According to the City of Portland, "In all categories, the Eastside is more racially diverse than the Westside. Hispanics are most concentrated in North Portland at nearly 15% of the population. NE Portland has the highest concentration of African Americans at 30%. The concentration of Asians in Portland are mostly within NE, SE, and outer East Portland, with a percent population of 11%, 10%, and 9% respectively. Whites are the most common race group citywide."

In 2016, Alana Semuels of The Atlantic wrote, "As black people moved into Albina, whites moved out; by the end of the 1950s, there were 23,000 fewer white residents and 7,000 more black residents than there had been at the beginning of the decade." She also said "by 1999, blacks owned 36 percent fewer homes than they had a decade earlier, while whites owned 43 percent more." In 2021, the Southeast Examiners Don MacGillivray said "Portland is known for its lack of racial diversity and its lack of African Americans", with a Black population at six percent and Latinos at 10 percent of the city's population.
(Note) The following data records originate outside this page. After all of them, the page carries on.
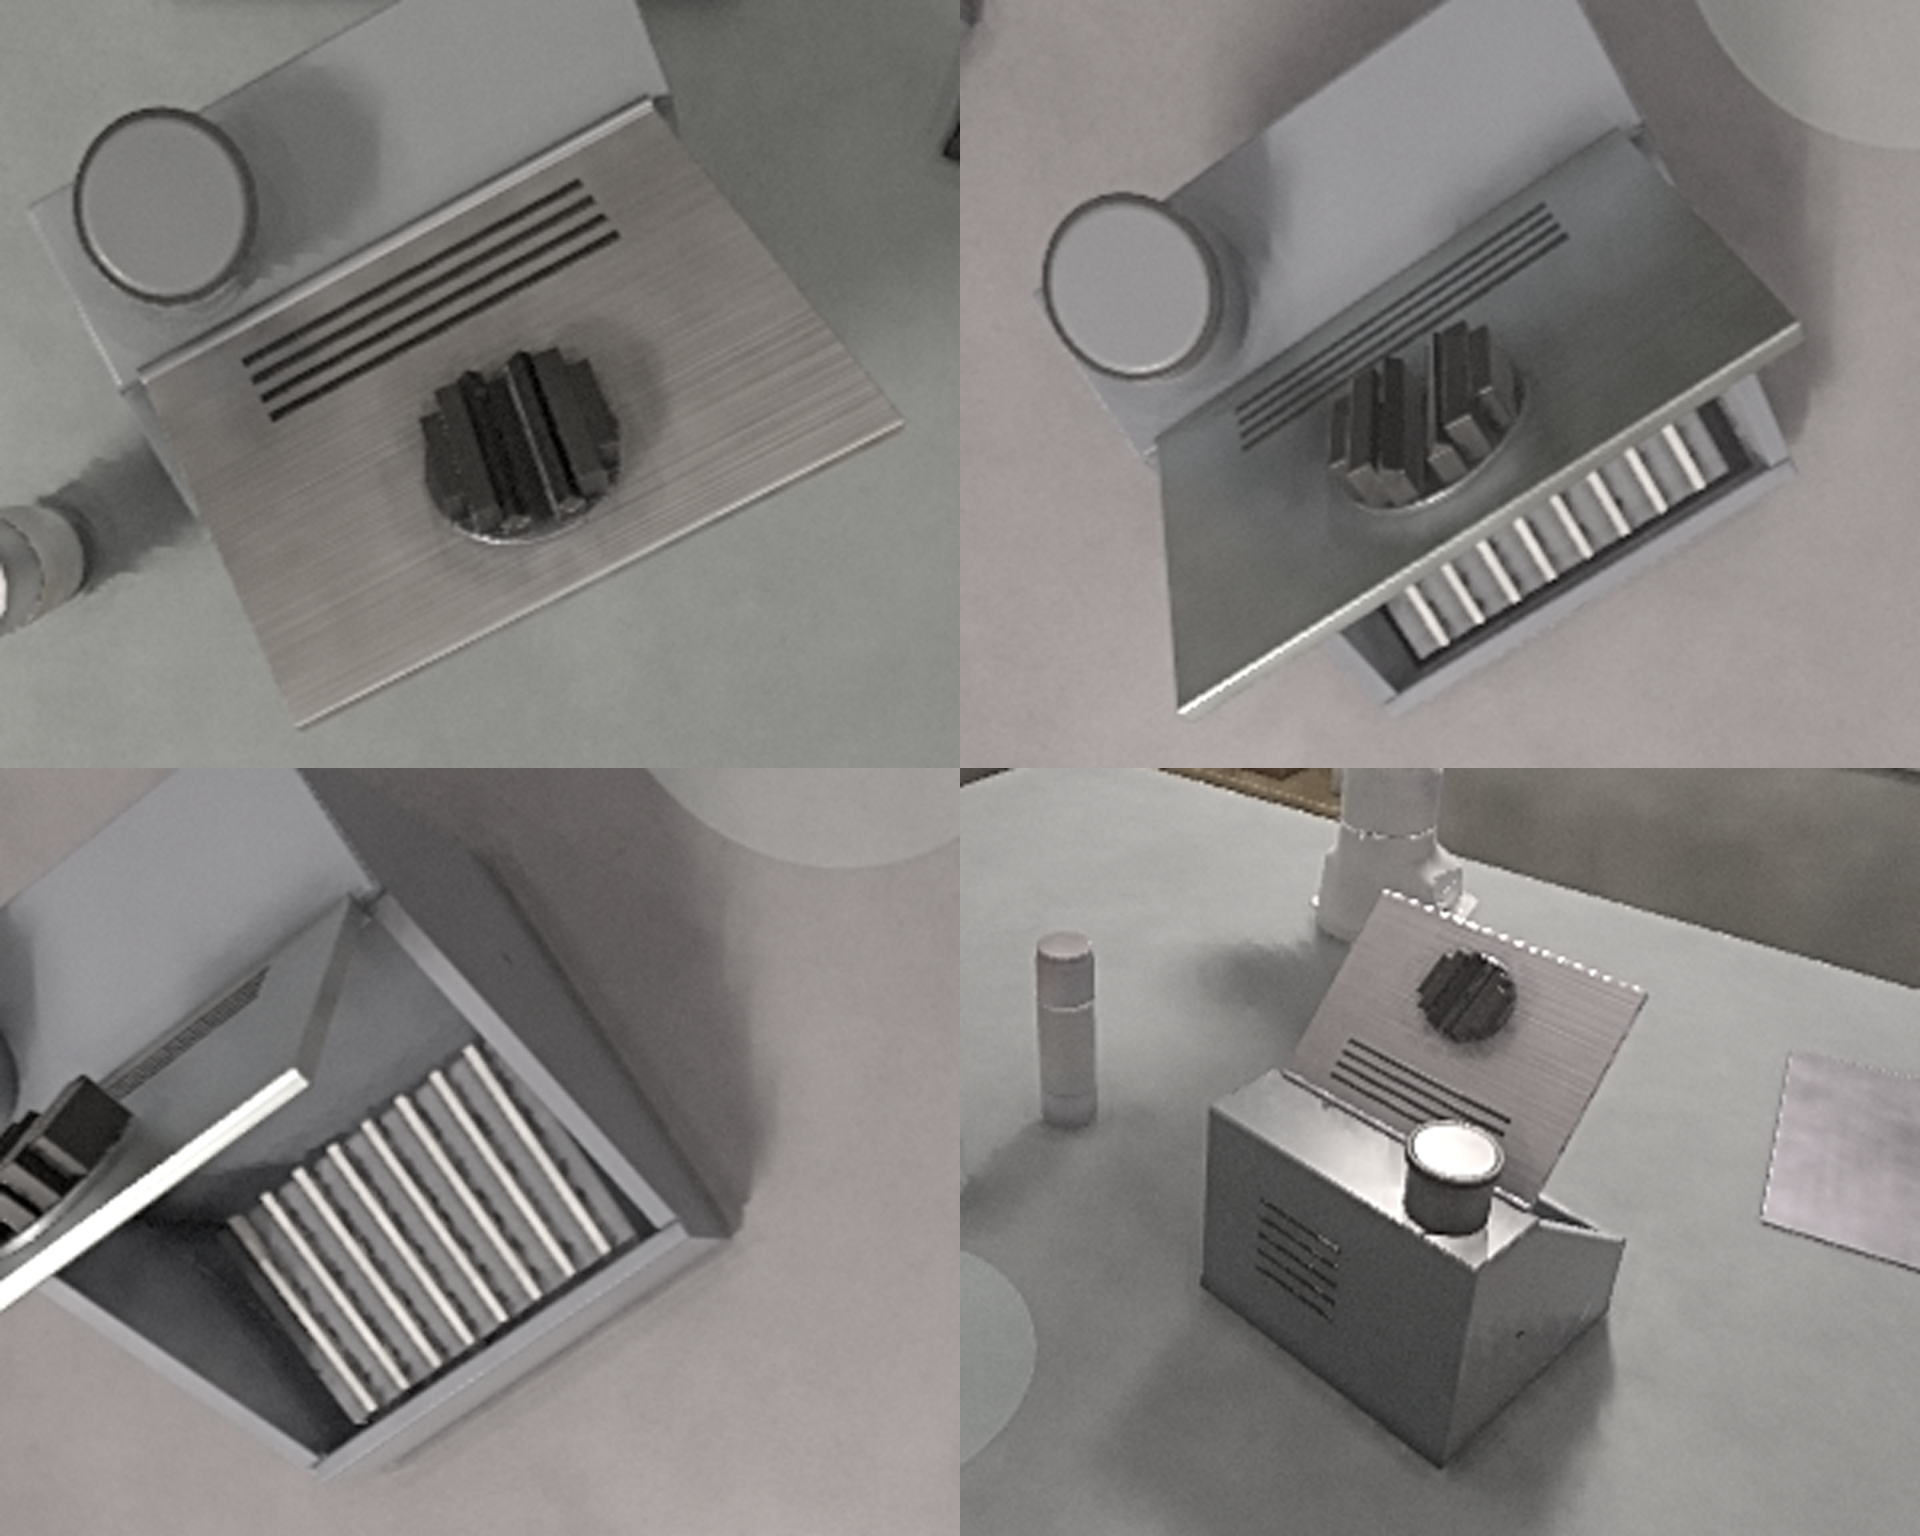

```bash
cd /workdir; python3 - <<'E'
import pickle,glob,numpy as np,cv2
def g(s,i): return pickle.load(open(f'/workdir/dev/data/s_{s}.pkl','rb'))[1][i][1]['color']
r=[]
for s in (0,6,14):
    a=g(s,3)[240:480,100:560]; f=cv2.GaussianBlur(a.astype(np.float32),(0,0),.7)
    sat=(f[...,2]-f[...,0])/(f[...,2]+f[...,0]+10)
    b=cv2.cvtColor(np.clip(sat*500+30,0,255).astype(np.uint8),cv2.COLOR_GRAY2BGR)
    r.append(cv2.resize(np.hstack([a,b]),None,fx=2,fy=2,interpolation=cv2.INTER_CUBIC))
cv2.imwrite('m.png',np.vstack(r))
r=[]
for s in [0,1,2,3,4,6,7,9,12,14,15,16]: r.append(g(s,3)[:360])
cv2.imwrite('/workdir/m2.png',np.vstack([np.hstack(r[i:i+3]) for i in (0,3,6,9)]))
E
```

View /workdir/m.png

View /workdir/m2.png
Racial composition as of the 2020 census
| Race | Number | Percent |
|---|---|---|
| White | 449,025 | 68.8% |
| Black or African American | 38,217 | 5.9% |
| American Indian and Alaska Native | 7,335 | 1.1% |
| Asian | 52,854 | 8.1% |
| Native Hawaiian and Other Pacific Islander | 3,919 | 0.6% |
| Some other race | 31,255 | 4.8% |
| Two or more races | 69,898 | 10.7% |
| Hispanic or Latino (of any race) | 72,336 | 11.1% |

==African Americans==

African Americans are concentrated in north and northeast Portland. The Albina neighborhood in northeast Portland was historically African American, and was home to over 80% of the Black population of the city in the 1960s. In the following decades, many of these residents were forced to move out of Albina and many Black-owned businesses were destroyed by urban renewal projects and eminent domain.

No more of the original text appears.